Virutas, pedruscos, retazos de lienzos, cubetas, carrillos, obstruian el aire y el piso, y sin embargo, se perdia la vista en corredores espaciosos, salones, rotondas y bóvedas de una grandiosidad indescriptible.

G*** me decia:

—No nos engañaron: la arquitectura es del estilo frances del renacimiento. Esas columnas corintias, esas cornisas del gusto clásico, son airosas y correctas.

En este primer piso, como vd. lo ve, revestido de mármol, está el despacho, la biblioteca, los bar-roms. Esta escalera que va del primero al segundo piso, como vd. ve, toda es de mármol; tendrá poco ménos de diez varas; las balaustradas son de maderas finísimas de varios colores.

Subimos la escalera, y en el segundo piso me dijo, al frente de un salon con grandes ventanas y columnas:

—Este es el comedor: tiene más de cincuenta varas de largo, por doce de ancho.
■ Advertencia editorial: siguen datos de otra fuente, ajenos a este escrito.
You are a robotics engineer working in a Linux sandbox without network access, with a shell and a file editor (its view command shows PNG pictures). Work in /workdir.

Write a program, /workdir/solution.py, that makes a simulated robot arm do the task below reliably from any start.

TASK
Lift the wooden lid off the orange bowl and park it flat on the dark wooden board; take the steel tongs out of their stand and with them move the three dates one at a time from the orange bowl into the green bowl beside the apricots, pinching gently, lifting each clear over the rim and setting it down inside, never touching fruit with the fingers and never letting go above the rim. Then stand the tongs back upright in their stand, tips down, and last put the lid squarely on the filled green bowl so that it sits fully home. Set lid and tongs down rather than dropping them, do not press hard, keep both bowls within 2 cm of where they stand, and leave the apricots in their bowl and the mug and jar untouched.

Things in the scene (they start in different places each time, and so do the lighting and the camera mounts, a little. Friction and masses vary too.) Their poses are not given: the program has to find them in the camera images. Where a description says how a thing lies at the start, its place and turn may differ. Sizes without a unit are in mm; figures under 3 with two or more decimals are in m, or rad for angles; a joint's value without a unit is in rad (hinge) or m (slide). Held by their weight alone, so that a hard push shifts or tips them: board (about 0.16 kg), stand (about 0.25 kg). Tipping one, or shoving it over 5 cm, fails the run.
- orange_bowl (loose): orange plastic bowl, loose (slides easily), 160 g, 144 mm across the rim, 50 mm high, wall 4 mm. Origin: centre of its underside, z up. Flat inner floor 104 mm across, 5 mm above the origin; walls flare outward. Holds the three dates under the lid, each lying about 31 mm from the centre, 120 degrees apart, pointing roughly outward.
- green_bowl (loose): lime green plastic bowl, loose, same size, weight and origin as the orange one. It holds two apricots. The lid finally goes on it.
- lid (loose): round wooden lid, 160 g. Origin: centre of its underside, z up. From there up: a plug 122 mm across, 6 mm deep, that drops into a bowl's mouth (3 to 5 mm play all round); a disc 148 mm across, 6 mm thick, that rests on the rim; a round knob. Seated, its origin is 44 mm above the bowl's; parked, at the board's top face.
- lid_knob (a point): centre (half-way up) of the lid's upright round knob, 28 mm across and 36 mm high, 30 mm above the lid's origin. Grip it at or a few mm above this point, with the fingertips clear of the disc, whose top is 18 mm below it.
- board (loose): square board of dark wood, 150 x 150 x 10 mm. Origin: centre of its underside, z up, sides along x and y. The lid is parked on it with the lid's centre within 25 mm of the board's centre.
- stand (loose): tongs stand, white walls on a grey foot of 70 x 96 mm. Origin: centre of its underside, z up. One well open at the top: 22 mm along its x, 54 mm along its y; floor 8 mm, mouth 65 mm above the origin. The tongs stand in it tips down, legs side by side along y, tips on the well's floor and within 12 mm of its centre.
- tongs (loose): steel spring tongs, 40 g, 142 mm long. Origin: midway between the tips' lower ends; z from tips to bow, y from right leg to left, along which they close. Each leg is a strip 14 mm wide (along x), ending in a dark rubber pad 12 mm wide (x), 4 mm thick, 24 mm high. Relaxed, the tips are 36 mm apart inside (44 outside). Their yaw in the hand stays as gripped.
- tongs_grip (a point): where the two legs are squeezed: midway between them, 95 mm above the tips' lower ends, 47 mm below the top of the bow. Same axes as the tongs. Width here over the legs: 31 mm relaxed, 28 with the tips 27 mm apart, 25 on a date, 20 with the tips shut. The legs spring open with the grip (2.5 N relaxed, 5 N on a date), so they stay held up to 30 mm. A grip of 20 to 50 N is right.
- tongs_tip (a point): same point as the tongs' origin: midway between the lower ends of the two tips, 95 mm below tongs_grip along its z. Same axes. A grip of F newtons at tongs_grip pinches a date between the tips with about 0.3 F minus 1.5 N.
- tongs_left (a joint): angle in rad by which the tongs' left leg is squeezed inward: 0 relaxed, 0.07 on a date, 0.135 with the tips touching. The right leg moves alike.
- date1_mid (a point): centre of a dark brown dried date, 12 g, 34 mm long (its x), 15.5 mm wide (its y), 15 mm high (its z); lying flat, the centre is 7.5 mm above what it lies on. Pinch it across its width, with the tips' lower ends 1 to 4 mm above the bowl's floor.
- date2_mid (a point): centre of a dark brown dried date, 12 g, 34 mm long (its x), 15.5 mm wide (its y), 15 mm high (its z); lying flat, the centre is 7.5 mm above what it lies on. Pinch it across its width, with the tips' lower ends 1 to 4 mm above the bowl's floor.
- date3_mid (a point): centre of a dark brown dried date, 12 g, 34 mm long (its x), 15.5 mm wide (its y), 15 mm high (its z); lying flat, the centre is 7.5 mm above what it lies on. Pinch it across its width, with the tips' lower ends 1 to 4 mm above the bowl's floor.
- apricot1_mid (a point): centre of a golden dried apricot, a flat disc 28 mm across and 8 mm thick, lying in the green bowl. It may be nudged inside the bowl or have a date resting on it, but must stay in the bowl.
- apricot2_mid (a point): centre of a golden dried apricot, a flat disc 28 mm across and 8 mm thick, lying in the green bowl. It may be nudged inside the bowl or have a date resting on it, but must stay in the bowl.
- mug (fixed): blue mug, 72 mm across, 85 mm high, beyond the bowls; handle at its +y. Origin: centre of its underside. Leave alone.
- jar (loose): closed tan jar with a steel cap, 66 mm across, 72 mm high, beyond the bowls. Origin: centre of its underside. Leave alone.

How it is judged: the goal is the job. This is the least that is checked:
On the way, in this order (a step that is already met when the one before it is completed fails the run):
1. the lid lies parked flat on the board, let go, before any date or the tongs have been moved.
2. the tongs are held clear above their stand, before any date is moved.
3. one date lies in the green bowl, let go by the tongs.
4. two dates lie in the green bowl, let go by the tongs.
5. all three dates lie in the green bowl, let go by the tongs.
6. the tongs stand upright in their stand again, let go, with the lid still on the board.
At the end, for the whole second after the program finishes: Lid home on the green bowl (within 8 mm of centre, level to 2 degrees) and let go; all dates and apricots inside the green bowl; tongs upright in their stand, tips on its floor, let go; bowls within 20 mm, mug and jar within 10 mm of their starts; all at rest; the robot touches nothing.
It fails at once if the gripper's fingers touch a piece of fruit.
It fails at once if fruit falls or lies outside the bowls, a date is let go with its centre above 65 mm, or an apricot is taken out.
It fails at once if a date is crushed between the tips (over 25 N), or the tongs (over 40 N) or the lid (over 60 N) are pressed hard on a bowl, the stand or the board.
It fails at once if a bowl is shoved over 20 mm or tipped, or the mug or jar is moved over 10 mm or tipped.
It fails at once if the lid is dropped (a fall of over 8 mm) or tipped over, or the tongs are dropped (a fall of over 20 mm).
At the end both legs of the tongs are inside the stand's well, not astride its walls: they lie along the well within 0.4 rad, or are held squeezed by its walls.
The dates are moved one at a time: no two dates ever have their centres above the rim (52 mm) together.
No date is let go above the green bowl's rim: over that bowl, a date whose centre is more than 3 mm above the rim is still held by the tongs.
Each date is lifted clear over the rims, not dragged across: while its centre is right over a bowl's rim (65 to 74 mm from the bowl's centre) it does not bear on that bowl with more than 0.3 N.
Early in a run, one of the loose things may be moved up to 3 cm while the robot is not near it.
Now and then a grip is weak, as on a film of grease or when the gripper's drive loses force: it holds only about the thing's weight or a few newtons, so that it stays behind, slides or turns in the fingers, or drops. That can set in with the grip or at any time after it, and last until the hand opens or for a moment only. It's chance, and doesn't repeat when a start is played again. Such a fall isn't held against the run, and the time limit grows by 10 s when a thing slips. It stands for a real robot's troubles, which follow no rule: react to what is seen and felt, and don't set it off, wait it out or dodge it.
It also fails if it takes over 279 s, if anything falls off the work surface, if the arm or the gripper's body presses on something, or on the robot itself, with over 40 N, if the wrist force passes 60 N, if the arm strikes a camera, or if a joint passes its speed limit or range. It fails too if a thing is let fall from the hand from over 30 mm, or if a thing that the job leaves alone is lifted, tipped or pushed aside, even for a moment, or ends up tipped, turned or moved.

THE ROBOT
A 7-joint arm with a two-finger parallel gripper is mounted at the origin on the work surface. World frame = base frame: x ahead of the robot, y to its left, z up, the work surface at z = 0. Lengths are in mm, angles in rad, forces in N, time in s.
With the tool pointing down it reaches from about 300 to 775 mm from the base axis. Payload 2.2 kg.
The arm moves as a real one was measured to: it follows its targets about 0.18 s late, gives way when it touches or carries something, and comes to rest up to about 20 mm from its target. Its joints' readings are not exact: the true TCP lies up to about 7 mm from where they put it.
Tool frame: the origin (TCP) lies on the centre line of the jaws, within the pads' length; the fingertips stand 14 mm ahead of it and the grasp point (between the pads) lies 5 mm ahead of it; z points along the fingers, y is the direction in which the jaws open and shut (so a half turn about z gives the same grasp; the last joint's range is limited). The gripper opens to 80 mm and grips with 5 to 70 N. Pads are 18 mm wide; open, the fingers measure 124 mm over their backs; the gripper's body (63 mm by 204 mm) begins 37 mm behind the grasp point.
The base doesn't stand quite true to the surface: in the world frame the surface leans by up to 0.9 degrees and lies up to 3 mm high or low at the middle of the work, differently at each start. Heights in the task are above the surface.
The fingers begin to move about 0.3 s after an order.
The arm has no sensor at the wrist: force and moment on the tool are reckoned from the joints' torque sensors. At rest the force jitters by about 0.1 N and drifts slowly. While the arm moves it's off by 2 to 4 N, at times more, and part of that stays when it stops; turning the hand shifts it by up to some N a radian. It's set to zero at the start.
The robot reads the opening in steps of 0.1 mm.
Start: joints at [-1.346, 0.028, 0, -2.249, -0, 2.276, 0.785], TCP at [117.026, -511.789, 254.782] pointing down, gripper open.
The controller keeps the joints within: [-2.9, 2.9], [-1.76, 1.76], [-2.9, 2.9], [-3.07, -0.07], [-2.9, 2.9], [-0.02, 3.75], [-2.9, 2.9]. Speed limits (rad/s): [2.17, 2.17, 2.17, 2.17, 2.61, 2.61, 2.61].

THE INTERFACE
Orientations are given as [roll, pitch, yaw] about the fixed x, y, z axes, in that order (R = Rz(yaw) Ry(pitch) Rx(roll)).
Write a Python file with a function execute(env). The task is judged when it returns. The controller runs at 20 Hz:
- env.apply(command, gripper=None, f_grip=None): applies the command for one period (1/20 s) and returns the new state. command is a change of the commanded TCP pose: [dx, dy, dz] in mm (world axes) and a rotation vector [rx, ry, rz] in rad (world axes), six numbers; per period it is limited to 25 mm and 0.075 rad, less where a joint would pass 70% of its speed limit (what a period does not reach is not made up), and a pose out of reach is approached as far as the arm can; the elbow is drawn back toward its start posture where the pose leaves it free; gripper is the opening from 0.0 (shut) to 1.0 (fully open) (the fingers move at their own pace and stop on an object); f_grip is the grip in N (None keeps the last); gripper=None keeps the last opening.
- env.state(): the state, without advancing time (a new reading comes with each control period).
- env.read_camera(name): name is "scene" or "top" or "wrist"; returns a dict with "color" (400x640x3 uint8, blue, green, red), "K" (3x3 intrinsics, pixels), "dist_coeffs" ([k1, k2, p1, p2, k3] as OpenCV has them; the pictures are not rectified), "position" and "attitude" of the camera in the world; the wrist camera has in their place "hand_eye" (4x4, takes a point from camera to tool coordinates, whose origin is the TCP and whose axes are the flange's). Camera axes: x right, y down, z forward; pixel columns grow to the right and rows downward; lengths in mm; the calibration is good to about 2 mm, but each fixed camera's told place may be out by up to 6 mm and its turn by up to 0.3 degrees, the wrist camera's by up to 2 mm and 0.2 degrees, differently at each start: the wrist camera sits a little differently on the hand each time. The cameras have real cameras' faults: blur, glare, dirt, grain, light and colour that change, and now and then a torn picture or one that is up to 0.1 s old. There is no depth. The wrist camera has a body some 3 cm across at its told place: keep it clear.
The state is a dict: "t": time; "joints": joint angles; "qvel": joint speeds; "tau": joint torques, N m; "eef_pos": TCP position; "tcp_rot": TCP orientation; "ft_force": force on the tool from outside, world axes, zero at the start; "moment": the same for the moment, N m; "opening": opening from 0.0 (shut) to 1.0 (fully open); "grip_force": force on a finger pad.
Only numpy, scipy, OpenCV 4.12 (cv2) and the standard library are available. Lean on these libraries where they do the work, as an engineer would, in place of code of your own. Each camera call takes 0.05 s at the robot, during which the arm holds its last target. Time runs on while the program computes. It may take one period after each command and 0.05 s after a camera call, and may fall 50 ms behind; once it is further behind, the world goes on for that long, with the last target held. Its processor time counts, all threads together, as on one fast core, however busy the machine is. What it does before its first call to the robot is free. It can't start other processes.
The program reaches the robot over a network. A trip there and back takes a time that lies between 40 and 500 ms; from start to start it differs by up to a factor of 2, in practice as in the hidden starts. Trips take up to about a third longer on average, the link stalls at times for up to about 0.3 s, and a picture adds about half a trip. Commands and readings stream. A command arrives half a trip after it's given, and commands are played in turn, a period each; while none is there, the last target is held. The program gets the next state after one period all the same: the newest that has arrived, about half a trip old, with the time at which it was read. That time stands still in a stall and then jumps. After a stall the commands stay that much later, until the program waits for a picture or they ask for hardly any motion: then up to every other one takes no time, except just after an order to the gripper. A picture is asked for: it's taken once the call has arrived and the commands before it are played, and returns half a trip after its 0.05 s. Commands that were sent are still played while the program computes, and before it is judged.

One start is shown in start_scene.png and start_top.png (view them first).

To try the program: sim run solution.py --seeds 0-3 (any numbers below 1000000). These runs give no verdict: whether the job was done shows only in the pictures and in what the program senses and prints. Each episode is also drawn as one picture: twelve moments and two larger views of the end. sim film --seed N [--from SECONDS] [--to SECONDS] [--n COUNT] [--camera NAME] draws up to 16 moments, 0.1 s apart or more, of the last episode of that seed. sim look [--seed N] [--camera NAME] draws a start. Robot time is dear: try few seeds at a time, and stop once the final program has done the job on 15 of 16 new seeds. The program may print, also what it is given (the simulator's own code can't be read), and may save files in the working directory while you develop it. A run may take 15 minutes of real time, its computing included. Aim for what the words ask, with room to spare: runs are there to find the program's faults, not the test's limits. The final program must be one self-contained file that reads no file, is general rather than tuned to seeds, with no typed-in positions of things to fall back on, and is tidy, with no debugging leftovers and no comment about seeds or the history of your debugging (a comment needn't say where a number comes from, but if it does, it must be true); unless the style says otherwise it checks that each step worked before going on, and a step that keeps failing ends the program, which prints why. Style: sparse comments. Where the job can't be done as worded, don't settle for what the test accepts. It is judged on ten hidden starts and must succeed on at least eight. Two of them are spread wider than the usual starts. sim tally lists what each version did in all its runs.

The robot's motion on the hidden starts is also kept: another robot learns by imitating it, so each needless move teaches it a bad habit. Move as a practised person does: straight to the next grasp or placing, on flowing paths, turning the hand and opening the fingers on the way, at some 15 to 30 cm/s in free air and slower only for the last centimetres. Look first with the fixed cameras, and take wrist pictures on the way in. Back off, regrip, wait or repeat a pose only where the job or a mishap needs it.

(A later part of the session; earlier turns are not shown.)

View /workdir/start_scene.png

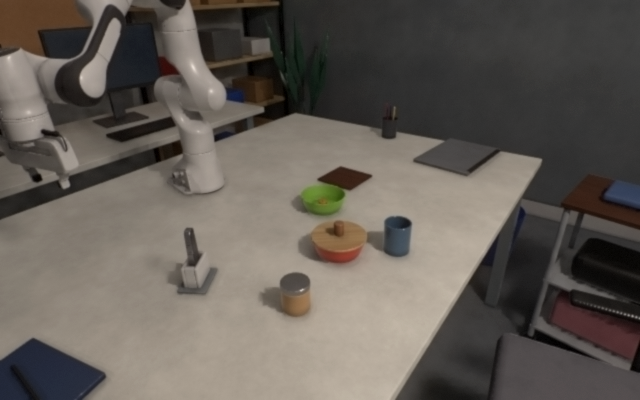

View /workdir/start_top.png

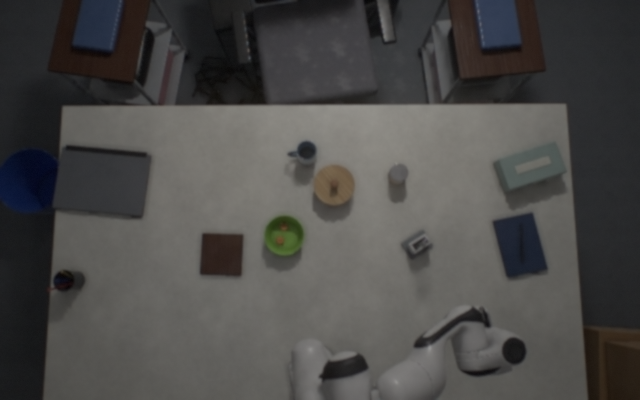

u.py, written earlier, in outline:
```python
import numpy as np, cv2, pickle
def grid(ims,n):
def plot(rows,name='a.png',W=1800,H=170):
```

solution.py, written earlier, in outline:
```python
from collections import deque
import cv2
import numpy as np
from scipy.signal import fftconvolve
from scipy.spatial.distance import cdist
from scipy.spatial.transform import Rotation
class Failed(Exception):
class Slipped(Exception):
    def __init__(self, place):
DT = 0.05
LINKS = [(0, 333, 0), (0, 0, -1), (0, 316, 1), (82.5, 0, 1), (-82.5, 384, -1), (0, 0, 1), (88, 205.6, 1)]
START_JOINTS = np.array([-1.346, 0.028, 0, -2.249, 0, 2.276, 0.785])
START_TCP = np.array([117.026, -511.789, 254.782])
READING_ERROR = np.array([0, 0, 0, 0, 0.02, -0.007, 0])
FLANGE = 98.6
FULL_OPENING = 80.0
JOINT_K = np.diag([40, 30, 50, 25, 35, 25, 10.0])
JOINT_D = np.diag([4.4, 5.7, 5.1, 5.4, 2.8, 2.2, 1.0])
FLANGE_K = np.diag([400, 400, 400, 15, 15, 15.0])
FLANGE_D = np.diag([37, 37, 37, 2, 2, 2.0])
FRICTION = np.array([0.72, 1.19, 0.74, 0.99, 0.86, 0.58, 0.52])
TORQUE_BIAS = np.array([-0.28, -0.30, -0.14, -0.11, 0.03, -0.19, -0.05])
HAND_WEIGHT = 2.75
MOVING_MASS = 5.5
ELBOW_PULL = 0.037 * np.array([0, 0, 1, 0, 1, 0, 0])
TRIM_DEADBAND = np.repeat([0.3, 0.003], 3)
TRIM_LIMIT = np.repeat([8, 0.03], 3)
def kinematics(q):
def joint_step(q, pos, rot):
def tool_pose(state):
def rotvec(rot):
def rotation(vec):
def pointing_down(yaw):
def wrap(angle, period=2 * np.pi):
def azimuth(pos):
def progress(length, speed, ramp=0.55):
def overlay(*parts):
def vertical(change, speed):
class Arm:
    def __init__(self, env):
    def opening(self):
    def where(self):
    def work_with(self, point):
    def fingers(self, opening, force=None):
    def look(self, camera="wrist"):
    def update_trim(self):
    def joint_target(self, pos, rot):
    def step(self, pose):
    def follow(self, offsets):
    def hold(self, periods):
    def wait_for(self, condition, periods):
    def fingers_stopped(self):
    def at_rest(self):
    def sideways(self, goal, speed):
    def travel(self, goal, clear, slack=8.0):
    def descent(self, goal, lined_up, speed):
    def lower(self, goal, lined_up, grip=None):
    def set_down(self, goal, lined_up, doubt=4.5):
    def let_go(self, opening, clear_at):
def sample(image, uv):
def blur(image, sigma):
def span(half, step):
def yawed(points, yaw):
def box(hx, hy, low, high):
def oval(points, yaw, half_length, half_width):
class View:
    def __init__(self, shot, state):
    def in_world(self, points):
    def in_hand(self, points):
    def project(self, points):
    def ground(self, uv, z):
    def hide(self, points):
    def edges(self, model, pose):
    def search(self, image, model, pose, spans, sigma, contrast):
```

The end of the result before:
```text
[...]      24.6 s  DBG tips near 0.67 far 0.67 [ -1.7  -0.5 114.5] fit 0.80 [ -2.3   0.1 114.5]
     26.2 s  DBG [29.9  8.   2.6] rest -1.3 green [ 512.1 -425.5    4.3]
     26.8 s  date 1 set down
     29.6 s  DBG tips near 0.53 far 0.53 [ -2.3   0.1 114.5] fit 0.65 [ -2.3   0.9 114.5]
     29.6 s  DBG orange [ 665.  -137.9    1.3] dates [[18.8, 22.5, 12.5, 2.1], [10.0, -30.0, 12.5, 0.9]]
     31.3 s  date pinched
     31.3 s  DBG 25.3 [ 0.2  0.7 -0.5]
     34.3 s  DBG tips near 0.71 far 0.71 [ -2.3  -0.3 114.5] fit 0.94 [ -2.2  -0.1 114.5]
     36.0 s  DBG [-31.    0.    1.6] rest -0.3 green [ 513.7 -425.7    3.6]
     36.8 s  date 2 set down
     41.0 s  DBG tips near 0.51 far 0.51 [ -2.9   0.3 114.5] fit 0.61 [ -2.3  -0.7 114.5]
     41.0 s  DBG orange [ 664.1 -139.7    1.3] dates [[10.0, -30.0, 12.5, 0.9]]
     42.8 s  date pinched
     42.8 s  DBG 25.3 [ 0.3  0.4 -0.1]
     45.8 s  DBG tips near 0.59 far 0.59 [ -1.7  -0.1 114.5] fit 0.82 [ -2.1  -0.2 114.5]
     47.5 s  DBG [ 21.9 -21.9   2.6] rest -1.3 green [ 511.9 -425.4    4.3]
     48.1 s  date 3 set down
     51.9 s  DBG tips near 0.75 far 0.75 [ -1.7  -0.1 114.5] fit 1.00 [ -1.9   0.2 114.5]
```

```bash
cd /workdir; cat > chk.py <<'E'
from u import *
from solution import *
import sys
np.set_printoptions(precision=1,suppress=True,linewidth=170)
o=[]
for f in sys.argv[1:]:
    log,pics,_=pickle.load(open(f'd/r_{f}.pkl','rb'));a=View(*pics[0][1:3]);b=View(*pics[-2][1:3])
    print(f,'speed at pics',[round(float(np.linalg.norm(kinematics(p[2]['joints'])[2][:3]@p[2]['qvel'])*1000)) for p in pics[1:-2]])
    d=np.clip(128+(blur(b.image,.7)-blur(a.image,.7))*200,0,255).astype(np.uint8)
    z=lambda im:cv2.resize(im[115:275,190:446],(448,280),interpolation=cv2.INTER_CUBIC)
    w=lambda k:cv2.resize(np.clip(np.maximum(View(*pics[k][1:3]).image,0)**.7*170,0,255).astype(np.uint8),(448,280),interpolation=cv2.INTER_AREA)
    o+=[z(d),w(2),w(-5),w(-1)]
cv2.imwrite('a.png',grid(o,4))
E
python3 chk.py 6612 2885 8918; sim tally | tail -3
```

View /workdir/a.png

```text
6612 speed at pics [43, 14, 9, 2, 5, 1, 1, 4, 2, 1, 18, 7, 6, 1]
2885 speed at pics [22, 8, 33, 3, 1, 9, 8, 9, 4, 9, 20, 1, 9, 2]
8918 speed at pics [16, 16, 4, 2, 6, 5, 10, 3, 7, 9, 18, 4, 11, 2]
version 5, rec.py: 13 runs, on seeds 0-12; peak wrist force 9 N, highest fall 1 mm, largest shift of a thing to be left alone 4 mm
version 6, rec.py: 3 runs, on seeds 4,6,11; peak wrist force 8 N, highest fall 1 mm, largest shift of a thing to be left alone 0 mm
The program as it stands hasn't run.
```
Como vd. ve, está dividido en varios departamentos. Hay otro comedor preciosísimo para los niños.

Todo ese laberinto de salones de este segundo piso son piezas de recepcion, para negocios, tertulias y solaz de los huéspedes.

—Y los pisos superiores?

—Los pisos superiores son viviendas, porque este propiamente es un hotel para familias.